From a biological standpoint, children have more tastebuds than adults and are more sensitive to flavours, which says a little about why they are sceptical about vegetables. Additionally, sweet foods provide glucose, an instant energy source, which explains why children prefer sweeter foods over vegetables.

It is necessary to create healthy food habits from a young age so that children grow and develop into adults with healthy eating habits. Here are some things you can do to feed your children vegetables:

  1. Do not associate food with rewards or punishments. It can alter how your child perceives food and may even change their relationship with food. Telling children they can eat desserts if they finish their vegetables can make them associate unwanted feelings and behaviours toward vegetables.

  2. Start them young. Feed your child mashed, seasoned vegetables, so they get familiar with flavours early on.

  3. Eat those vegetables with them. Children mimic their parents, and if they see their parents avoiding vegetables, they want to do the same. Break this pattern by sharing plates of veggies.

  4. Engage your child when food is involved. Take them out for grocery shopping and let them pick out vegetables that appeal to them.
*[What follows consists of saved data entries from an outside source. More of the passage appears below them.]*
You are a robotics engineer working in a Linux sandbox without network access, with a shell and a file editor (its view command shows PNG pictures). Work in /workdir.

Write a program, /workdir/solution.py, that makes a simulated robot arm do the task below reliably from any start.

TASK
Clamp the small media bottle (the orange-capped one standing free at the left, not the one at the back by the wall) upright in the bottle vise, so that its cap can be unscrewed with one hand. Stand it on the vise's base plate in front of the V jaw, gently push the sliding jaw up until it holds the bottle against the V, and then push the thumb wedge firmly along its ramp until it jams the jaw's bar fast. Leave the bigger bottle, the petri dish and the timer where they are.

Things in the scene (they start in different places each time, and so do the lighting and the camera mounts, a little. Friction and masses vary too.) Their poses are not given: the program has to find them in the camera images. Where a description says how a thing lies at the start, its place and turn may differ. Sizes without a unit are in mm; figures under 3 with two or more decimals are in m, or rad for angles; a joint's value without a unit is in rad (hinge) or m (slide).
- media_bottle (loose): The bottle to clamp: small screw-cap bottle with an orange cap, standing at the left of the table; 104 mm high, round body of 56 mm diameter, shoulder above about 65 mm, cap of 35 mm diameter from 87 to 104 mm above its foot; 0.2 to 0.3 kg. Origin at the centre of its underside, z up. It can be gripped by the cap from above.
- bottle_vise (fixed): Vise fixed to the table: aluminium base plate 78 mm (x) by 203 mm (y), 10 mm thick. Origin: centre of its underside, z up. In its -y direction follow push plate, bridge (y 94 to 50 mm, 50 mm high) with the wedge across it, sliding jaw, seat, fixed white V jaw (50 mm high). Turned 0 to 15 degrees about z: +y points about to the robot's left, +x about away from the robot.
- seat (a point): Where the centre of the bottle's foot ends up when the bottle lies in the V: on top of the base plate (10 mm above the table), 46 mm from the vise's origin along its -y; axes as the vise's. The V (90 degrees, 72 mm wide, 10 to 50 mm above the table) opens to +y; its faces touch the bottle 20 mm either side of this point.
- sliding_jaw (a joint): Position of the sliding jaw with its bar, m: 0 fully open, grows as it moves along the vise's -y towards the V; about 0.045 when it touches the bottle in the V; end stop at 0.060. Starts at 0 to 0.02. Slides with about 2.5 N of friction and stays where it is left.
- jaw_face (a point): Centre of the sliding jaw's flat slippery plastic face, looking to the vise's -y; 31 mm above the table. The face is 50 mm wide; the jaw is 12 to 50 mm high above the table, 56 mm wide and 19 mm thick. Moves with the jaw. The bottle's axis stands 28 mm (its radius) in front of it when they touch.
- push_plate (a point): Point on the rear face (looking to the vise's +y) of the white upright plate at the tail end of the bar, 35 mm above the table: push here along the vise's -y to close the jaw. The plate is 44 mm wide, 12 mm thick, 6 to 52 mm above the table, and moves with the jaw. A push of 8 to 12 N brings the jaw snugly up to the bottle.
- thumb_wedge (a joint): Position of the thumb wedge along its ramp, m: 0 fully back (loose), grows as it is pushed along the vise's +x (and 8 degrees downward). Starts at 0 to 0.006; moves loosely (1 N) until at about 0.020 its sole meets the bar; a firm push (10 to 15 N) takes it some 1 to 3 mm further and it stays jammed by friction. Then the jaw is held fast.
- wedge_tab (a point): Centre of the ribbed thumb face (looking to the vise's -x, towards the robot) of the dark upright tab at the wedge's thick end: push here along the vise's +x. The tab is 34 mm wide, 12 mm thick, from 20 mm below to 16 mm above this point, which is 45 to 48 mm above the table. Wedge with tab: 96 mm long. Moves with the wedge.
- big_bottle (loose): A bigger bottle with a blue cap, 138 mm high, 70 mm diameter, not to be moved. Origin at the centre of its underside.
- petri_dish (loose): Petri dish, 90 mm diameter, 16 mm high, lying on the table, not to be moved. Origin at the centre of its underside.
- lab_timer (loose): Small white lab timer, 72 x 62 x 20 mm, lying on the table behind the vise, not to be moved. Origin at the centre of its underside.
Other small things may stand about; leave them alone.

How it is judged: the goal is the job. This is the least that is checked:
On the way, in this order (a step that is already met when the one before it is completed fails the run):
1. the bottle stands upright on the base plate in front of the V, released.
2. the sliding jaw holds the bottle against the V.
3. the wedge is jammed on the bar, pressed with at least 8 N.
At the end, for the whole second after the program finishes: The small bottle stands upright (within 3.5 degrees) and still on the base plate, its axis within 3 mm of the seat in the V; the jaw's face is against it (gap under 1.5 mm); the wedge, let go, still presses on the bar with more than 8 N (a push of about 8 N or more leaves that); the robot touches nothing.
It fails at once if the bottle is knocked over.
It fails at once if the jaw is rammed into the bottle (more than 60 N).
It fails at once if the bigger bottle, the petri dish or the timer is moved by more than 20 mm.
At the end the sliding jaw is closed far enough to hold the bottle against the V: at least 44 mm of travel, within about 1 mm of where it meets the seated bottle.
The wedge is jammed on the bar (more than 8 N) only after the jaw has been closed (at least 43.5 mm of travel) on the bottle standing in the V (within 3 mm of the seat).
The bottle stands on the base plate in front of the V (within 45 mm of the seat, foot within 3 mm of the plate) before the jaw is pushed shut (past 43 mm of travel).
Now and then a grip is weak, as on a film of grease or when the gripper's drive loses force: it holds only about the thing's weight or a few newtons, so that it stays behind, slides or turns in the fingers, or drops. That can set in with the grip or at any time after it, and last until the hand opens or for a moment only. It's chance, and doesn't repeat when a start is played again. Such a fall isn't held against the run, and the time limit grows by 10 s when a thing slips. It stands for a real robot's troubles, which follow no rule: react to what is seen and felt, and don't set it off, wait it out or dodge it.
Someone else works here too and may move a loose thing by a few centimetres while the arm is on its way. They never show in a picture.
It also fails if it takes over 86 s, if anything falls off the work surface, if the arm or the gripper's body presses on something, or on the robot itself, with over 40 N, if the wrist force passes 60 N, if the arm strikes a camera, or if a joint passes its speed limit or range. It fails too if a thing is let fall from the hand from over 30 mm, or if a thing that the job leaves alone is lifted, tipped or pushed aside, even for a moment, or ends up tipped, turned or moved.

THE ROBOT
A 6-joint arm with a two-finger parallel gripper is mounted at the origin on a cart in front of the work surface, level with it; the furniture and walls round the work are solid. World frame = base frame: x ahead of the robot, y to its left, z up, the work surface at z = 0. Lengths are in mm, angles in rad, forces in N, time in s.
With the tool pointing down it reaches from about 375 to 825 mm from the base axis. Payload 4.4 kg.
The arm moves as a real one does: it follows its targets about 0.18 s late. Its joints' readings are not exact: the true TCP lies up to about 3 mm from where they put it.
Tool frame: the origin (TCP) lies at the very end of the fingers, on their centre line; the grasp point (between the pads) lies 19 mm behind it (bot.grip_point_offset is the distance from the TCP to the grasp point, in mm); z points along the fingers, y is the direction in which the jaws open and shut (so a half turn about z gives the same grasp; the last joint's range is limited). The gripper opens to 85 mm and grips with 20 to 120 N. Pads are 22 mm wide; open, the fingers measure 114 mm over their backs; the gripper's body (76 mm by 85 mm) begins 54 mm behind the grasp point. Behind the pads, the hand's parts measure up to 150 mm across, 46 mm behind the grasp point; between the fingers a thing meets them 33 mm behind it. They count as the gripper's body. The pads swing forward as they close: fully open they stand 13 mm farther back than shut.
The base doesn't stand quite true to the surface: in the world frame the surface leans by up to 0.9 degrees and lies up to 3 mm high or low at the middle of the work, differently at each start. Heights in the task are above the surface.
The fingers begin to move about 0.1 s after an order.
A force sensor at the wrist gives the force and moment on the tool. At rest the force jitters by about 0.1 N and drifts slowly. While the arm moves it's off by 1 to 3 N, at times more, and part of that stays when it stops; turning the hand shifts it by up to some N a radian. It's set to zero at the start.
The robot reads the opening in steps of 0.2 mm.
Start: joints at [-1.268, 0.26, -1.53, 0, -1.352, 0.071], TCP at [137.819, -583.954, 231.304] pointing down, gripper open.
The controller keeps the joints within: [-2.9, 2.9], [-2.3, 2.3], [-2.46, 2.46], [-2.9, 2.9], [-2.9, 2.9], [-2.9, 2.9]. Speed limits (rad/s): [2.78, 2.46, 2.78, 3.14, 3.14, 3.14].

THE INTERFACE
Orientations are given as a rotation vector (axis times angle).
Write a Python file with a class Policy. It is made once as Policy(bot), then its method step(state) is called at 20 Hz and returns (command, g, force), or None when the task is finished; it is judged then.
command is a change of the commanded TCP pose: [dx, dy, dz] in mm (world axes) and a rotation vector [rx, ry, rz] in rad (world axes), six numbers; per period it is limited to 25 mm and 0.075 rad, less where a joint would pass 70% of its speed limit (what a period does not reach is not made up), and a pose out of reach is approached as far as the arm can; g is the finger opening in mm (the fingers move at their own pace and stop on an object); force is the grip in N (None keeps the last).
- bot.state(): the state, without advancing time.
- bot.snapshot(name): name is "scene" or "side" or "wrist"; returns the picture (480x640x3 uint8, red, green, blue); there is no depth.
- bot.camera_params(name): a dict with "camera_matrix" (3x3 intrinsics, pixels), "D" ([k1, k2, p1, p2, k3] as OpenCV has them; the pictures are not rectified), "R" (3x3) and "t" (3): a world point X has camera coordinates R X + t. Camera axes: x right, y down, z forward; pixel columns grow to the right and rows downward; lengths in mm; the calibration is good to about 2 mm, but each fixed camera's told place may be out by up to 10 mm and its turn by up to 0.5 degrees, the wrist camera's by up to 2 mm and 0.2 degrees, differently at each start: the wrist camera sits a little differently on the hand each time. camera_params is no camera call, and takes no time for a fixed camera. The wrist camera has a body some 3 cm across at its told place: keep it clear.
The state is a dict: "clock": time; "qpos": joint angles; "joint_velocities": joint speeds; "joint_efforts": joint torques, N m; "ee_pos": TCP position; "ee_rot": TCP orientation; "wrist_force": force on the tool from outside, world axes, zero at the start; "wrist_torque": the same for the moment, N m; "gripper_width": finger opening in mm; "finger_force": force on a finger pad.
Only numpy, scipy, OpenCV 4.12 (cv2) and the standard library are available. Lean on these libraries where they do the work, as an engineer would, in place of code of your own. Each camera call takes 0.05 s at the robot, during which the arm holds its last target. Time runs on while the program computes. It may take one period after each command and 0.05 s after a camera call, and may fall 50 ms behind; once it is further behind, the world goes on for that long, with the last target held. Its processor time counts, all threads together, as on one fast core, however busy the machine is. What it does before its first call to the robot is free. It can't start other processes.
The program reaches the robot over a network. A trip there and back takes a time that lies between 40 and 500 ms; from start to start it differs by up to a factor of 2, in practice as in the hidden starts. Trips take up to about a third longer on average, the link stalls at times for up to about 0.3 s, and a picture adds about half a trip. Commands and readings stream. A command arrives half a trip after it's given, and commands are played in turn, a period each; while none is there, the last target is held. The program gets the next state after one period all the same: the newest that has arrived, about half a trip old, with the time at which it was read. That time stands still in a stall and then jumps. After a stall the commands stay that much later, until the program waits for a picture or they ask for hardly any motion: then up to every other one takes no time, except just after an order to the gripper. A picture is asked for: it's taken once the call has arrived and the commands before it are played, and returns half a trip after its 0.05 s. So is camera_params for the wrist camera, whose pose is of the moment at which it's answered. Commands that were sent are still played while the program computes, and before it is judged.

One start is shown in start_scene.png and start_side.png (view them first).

Buying colourful vegetables can boost their interest and encourage them to eat those vegetables. Get your children to help you while you prepare meals, so they see and understand what goes into making a meal.

  5. Prepare vegetables with simple ingredients that enhance their features rather than masking them. Mixing and matching with legumes, meat, and other kinds of protein provides a nutritious, wholesome meal that meets their dietary requirements.

  6. Switch up your methods of preparing vegetables. Alternate between roasting, grilling, sautéing and steaming vegetables so that children can tell the best way they would enjoy their vegetables. Sautéing or stir-frying broccoli is much more delicious and flavorful than plain, steamed broccoli.

  7. Using colourful, bright, differently shaped serving plates, cookie cutters, and creatively plating food can create a sense of excitement and intrigue during mealtime.

  8. Put vegetables whenever you have the opportunity. Add them to soups, in smoothies, blend them into a thick pasta sauce or gravy, or prepare desserts with them. However, do not make it a habit because children should know that vegetables are an integral part of any meal and must learn to enjoy them as they are.

  9. Try using fresh produce rather than canned, bottled or pre-packaged food items. Processed products are high in salt and have low nutritional value.

  10. Prepare vegetables with flavours your child is familiar with and enjoys. They will look forward to eating those meals and will be more receptive to eating other vegetables prepared in that style.

  11. Completely cutting out snacks and less healthy food can be jarring. Instead, making healthier alternatives using vegetables or trying out plant-based versions of those foods can be helpful rather than eliminating them.

  12. Make snacking on vegetables a practice. Using different dips and sauces can be more appealing than eating raw or steamed vegetables.

  13. It is necessary to remember that children will not like things in one go. Patience is essential, and allowing your child to eat tiny portions is better than overwhelming them with large portions they must finish. Try different recipes to see which ones your child responds to and enjoys.

  14. Eating while watching something on a phone, laptop, tv or tablet can take away concentration from food and does not allow children to focus on what is on their plate. This can lead to overeating, making them ignore foods that are good for them and not recognise the foods they enjoy.

  15. Eating at the dining table rather than on the bed aids with posture, lets the child be aware of their hunger level and aids in digestion. Sitting at a table encourages children to notice other family members or adults eating their vegetables and improves their social skills.

Small steps like this can jumpstart healthy eating habits, resulting in healthier individuals who genuinely enjoy the range of food available. Food does not have to be a punishment, and nutritious meals do not have to be boring. Many resources are available to us in a technology-driven era, and we must make use of them to make conscious steps to eat better and feel better.